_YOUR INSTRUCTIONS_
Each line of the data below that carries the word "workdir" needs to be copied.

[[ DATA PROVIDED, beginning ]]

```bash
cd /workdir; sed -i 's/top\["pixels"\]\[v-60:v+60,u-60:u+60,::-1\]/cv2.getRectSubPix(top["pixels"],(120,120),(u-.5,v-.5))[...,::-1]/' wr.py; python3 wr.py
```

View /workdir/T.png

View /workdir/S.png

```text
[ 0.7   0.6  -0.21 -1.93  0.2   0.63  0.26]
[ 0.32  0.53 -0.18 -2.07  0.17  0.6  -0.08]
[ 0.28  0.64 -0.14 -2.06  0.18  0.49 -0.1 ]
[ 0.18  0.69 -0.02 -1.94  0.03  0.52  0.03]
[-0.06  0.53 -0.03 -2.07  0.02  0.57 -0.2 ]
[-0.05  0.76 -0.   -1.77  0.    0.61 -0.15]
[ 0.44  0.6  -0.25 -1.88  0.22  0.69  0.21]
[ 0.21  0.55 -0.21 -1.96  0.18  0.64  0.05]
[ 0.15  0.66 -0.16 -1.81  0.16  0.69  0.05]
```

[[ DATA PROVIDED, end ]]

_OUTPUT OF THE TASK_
cd /workdir; sed -i 's/top\["pixels"\]\[v-60:v+60,u-60:u+60,::-1\]/cv2.getRectSubPix(top["pixels"],(120,120),(u-.5,v-.5))[...,::-1]/' wr.py; python3 wr.py
View /workdir/T.png
View /workdir/S.png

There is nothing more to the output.